There is an increasingly perceptible gap between our need for social transformation and America’s insistence on stability, between our impatience for change and American’s obsession with order, our move towards revolution and America’s belief in the plausibility of achieving reforms under the robber barons of the ‘third world’, our longing for absolute national sovereignty and America’s preference for pliable allies, our desires to see our national soil free of foreign occupation and America’s alleged need for military bases.

(Eqbal Ahmed in a dialogue with Samuel Huntington, from No More Vietnams: War and the Future of American Policy)

We are in the morass that we are – including the hideous foisting of these insane blasphemy laws, the Hudood Ordinances thanks to one of America’s great allies in the war against communism: Zia Ul-Haq, and then later, in the war against ‘terror’ as in General Musharraf. The rise of religious fundamental madness is a consequence of the sickening and continuing collusion between Saudi Arabia and the USA, and Pakistan’s tragedy of being caught in the middle of these well-endowed goons. The laws we are now suffering under emerge in a historical and political context that has everything to do with America’s wars in the region. They were forced upon the country by goons and madmen that the Americans funded to the order of tens of billions of dollars. Just as today in Egypt the Americans are breaking bread with mass murderers from the army, the Americans have repeatedly given solace and succor to Pakistani military megalomaniacs and religio-fundamentalist madmen. As Saudi Arabia remains one of America’s closest allies in the region, and one of the most influential cultural and financial influences in Pakistan, is it sheer idiocy to never once mention any of this at all!

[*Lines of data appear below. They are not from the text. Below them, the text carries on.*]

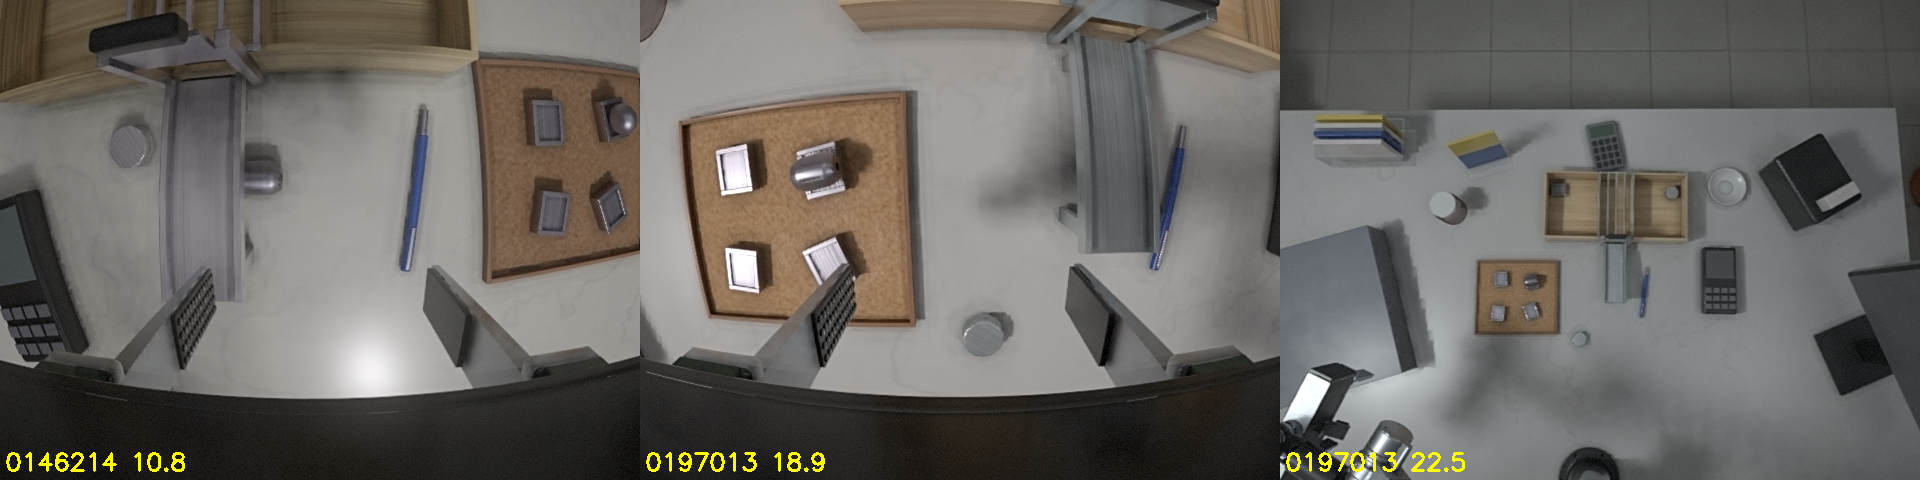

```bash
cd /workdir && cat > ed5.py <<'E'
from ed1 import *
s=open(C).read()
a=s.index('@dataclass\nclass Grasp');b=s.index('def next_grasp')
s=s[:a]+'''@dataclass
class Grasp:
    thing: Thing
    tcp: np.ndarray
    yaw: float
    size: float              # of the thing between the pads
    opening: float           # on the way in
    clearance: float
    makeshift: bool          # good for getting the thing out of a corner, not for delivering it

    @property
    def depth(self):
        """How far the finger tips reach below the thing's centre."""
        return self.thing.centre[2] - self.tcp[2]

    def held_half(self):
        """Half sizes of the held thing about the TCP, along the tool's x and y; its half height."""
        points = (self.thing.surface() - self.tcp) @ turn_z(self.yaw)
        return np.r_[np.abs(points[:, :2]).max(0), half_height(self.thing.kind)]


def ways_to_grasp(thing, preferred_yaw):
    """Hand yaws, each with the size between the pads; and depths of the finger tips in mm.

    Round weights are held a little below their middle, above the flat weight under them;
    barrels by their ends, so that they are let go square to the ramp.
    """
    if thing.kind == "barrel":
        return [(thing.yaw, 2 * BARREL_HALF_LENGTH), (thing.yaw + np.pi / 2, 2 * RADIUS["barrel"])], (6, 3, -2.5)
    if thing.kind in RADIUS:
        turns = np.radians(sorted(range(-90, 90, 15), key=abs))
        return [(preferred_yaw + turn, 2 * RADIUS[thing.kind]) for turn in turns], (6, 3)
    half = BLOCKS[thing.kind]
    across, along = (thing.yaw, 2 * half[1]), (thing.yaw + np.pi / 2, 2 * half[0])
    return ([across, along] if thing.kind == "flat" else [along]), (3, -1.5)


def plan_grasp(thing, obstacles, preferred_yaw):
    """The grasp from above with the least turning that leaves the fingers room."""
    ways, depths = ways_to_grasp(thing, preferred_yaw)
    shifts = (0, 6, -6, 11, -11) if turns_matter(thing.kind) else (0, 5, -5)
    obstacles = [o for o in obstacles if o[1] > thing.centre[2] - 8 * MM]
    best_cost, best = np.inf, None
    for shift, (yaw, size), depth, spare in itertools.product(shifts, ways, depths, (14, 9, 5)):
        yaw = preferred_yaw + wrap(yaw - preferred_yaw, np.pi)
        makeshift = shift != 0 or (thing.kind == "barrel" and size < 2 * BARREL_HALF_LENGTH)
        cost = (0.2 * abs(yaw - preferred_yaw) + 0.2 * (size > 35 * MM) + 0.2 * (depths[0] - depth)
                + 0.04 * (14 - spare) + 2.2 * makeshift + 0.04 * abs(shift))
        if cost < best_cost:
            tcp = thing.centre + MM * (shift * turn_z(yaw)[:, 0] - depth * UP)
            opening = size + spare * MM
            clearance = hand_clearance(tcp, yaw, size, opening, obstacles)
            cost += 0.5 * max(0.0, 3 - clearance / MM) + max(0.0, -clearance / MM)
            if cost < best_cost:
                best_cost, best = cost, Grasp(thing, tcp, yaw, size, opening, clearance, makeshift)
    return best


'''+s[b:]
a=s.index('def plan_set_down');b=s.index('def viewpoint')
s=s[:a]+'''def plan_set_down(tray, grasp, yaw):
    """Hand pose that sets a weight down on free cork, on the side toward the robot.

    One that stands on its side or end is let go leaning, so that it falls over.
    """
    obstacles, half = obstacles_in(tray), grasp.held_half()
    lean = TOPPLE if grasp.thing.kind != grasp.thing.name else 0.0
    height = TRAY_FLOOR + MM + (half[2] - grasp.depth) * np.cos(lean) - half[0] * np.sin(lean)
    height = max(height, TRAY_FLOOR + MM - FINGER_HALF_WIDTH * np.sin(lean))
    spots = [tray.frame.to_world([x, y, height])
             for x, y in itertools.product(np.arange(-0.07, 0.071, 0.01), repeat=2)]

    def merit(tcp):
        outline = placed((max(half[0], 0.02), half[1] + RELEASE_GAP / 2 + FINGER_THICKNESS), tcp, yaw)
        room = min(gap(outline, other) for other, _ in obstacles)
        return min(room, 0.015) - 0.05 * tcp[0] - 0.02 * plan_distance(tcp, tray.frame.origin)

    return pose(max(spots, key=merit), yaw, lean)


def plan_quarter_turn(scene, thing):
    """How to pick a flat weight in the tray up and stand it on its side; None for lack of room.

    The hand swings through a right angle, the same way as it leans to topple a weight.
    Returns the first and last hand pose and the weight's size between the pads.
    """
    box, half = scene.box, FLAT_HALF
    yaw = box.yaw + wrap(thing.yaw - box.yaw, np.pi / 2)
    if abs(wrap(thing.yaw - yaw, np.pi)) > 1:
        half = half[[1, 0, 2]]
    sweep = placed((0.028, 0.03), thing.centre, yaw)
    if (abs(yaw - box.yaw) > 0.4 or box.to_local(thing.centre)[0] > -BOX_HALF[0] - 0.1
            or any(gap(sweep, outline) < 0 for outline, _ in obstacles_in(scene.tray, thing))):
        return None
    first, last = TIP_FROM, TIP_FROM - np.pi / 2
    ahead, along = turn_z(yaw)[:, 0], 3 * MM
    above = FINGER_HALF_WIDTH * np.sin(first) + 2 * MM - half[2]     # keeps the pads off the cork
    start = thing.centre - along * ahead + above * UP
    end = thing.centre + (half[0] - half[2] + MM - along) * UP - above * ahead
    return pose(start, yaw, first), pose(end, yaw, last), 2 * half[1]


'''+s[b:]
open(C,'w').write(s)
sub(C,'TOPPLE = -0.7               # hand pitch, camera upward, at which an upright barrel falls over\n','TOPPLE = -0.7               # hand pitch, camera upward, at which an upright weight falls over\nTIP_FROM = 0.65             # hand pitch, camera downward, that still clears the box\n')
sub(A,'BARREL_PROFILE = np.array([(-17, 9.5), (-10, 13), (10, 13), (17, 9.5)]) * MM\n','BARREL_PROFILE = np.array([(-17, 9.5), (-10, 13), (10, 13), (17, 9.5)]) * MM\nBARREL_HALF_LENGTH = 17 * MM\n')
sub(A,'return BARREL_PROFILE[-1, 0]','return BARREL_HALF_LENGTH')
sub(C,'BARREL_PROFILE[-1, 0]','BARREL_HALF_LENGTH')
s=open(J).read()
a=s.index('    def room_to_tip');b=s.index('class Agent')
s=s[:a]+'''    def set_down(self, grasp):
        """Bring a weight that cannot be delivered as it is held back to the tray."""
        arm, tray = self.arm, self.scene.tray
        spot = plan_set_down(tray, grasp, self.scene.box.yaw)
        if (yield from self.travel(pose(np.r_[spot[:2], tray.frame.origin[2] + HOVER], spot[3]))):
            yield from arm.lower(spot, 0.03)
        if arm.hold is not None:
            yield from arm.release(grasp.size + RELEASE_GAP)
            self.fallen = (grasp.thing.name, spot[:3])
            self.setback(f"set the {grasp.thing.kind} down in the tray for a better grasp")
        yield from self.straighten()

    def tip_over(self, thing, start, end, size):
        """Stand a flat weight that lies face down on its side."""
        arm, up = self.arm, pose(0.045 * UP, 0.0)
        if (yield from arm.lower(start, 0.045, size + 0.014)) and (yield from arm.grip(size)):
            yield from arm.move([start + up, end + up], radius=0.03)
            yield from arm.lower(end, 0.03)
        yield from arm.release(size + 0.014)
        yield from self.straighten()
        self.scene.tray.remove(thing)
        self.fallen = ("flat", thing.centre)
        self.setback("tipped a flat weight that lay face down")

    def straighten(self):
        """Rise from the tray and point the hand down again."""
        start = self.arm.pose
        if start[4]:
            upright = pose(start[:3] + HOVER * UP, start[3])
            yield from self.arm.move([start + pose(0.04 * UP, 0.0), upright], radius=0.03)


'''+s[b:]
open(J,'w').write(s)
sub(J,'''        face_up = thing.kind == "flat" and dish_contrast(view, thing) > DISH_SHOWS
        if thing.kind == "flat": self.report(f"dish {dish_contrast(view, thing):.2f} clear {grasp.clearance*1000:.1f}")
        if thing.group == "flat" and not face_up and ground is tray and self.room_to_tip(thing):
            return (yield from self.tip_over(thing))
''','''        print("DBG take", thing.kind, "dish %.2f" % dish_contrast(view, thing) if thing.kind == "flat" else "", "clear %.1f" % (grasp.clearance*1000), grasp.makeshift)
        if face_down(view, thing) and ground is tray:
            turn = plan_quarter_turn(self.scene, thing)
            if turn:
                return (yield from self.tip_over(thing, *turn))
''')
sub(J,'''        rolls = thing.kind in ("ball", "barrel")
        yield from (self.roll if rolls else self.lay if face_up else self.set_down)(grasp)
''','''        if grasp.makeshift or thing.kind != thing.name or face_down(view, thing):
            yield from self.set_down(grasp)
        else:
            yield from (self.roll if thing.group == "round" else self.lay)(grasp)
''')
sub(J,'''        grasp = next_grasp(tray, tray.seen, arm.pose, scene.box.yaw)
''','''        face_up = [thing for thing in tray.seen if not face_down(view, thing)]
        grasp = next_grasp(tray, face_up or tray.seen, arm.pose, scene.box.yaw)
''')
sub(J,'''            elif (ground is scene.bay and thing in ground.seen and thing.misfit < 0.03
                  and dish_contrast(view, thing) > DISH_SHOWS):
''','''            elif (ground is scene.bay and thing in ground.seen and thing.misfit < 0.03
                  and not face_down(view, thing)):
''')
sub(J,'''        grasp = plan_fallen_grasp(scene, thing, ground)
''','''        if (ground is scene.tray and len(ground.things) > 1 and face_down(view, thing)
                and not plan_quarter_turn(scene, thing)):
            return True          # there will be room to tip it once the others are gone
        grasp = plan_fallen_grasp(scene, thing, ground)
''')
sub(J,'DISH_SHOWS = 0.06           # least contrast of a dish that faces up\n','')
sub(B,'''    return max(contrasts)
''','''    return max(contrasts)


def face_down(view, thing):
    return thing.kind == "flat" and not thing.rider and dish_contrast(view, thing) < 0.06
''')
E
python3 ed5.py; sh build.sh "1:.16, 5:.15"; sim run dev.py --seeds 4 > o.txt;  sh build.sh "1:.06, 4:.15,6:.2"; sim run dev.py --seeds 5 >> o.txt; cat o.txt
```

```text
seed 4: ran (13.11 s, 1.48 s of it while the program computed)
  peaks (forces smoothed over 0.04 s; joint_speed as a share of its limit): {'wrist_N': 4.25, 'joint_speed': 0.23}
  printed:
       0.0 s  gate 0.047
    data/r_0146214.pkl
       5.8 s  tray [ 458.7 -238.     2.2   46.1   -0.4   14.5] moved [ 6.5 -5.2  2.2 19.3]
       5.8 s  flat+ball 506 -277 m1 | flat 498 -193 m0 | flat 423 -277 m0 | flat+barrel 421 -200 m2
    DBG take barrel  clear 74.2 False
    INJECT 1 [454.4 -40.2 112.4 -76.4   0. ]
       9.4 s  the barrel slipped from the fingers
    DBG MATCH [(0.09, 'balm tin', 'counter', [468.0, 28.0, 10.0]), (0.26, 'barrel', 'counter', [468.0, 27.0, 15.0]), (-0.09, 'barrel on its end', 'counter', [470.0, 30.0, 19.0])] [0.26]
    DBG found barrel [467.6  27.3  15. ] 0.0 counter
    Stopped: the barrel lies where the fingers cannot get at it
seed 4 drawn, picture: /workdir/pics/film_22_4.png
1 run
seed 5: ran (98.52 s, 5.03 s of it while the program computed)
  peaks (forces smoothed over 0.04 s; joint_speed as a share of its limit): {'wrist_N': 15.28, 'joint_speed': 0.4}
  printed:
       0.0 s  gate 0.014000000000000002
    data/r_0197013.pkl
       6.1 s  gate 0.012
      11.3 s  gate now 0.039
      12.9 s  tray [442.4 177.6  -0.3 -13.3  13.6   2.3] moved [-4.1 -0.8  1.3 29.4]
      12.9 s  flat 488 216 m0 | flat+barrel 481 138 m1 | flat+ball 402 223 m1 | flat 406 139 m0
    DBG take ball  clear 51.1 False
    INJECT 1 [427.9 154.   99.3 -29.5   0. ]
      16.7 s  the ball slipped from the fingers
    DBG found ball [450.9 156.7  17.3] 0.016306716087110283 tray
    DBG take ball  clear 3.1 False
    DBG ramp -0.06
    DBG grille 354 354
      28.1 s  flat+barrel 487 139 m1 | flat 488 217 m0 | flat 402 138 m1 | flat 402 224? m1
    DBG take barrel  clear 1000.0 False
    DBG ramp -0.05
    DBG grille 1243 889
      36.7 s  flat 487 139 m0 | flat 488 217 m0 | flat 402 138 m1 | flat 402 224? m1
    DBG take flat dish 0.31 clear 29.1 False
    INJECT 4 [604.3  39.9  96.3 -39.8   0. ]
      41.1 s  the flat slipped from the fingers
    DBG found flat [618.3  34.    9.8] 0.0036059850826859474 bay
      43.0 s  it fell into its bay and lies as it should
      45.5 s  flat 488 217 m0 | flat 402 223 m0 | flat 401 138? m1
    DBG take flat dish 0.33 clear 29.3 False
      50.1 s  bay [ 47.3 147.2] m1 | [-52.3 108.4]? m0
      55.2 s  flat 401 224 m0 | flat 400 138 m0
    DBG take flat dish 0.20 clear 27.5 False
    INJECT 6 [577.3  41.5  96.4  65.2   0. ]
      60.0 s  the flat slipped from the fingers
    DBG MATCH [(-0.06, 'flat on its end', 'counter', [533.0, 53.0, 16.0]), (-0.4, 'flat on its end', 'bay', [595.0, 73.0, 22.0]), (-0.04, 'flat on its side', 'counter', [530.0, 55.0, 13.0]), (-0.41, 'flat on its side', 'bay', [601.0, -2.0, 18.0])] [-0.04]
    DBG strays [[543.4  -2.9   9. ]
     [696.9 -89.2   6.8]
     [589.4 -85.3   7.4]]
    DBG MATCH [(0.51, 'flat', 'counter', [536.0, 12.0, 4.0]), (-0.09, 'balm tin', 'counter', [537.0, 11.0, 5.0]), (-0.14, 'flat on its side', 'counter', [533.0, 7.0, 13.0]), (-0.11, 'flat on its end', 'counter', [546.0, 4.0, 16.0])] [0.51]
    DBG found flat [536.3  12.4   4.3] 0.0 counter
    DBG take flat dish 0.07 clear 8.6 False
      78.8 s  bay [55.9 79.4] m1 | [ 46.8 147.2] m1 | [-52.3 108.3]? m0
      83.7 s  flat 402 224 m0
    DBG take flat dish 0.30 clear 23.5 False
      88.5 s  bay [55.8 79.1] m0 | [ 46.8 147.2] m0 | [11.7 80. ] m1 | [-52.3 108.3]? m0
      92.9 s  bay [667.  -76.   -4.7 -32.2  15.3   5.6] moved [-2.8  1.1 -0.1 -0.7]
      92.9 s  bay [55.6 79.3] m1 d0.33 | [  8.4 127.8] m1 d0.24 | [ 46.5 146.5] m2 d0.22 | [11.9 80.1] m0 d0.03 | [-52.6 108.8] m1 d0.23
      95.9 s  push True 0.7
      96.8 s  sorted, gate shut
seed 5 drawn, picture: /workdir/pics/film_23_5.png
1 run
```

For Shea and Ispahani to write a huge article and never once mention the political-economic realities of imperialism and American exceptionalism that have stained the culture, society and future of Pakistan, is truly an act of intellectual cowardice or ignorance. They chose it, or they are simply too ignorant to know it.

And I will not even say anything about the fact that it was at the behest of the Americans that a massive pogrom was carried out against progressive and left voices in Pakistan as the country was pulled into America’s determination to eradicate ‘communism’ and make the world safe for ‘democracy’ which in the USA is spelt ‘c-a-p-i-t-a-l-i-s-m’

Its pathetic to see that these women – one from an American think tank, and another a so-called parliamentarian, have absolutely no grasp of history or facts but are determined culturalists and top-of-the-orientalist-class type intellectuals who spend most of their time erasing inter-connections and complexities and creating simplistic comic books realities. Perhaps that is the key to career and financial success in the USA – never speak out, never speak the truth, never point back, never challenge the West about its realities but instead simply repeat its own myths. These Pakistanis seem to be waiting for the American knight in liberal armor.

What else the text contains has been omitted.